2. Hybrid Mutation – During the main optimization loop each prompt generates a fixed number of candidates via either (a) GCG‑style gradient‑guided token swaps, or (b) logit‑swap operations borrowed from EPO, which simply resample a token from the model’s logits at a chosen position. A user‑specified probability determines which mutation is applied, allowing the algorithm to balance the higher computational cost of gradient estimates against the cheap, high‑throughput logit‑swap. Positions for mutation are sampled either uniformly or with a bias toward later tokens; for under‑length prompts, middle‑inserts are used instead of deletions.

3. Diversity‑Preserving Evaluation and Culling – Each prompt carries a group identifier inherited from its originating beam. The selection mechanism maintains “guaranteed slots” that always keep the best prompt of each group, preventing premature convergence to minor variations of a single solution. After a configurable merge‑point, the algorithm switches to a global greedy selection that ignores group provenance, accelerating convergence once sufficient diversity has been explored. The loss function combines the target SAE activation magnitude with a fluency penalty (average self‑cross‑entropy of the prompt under the LLM), ensuring that the resulting prompts are both effective and readable.

The authors evaluate ADAPT against GCG, BEAST, EPO, and several EPO extensions on a suite of 102 SAE latents spanning three taxonomic axes: activation density, vocabulary diversity, and locality. Three metrics are introduced: (i) Relative Activation – the ratio of a method’s maximal activation to the best activation found by exhaustive dataset search; (ii) Fluency Score – average cross‑entropy under the LLM; (iii) Token Diversity – measured by lexical variety across generated prompts.

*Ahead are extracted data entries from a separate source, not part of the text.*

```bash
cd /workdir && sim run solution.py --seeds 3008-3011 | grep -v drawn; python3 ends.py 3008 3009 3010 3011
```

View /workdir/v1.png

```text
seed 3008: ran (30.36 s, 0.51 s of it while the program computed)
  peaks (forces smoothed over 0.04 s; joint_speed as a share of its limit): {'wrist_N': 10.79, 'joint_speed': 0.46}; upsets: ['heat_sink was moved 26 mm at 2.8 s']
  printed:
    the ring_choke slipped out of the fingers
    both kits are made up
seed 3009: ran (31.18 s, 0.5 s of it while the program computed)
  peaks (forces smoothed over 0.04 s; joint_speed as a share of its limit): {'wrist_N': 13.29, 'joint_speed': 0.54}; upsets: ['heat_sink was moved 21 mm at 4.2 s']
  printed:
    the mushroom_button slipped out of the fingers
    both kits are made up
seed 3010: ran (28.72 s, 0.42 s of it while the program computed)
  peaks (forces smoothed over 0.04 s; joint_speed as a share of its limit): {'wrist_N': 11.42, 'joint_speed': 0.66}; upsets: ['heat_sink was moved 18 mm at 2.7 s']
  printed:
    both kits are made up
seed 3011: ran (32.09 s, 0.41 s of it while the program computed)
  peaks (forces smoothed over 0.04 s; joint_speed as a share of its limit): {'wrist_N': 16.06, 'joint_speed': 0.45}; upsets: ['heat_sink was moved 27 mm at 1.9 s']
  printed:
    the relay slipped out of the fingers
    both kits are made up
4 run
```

Across all layers and latent types, ADAPT consistently outperforms baselines, achieving 12–18 % higher relative activation while maintaining comparable fluency. Notably, for highly localized latents that fire on a single token, ADAPT’s middle‑insert capability discovers prompts that place the target token in a semantically appropriate context rather than simply repeating it, a failure mode observed in pure right‑append beam search.

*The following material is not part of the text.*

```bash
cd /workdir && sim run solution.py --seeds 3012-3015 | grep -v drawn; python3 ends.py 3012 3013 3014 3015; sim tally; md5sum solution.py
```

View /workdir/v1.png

The paper also discusses limitations. The beam‑search initialization can generate a large number of candidates, leading to increased memory consumption, especially for deeper layers where longer prompts are beneficial. Managing variable‑length prompts requires careful masking and padding, adding implementation complexity. Future work is suggested in three directions: (1) meta‑learning strategies to automatically tune beam size and mutation probabilities; (2) multi‑latent joint optimization where a single prompt is encouraged to activate several related directions simultaneously; (3) dimensionality reduction of the token space (e.g., using learned token embeddings) to shrink the search space without sacrificing expressivity.

In conclusion, ADAPT demonstrates that feature visualization for LLMs is not only feasible but can be made robust and efficient by tailoring the optimization pipeline to the discrete, high‑dimensional nature of text. By combining gradient‑guided swaps, cheap logit‑based mutations, and a diversity‑preserving selection scheme, ADAPT provides a practical tool for probing the semantics of learned latent directions, opening new avenues for interpretability research, model debugging, and controlled generation.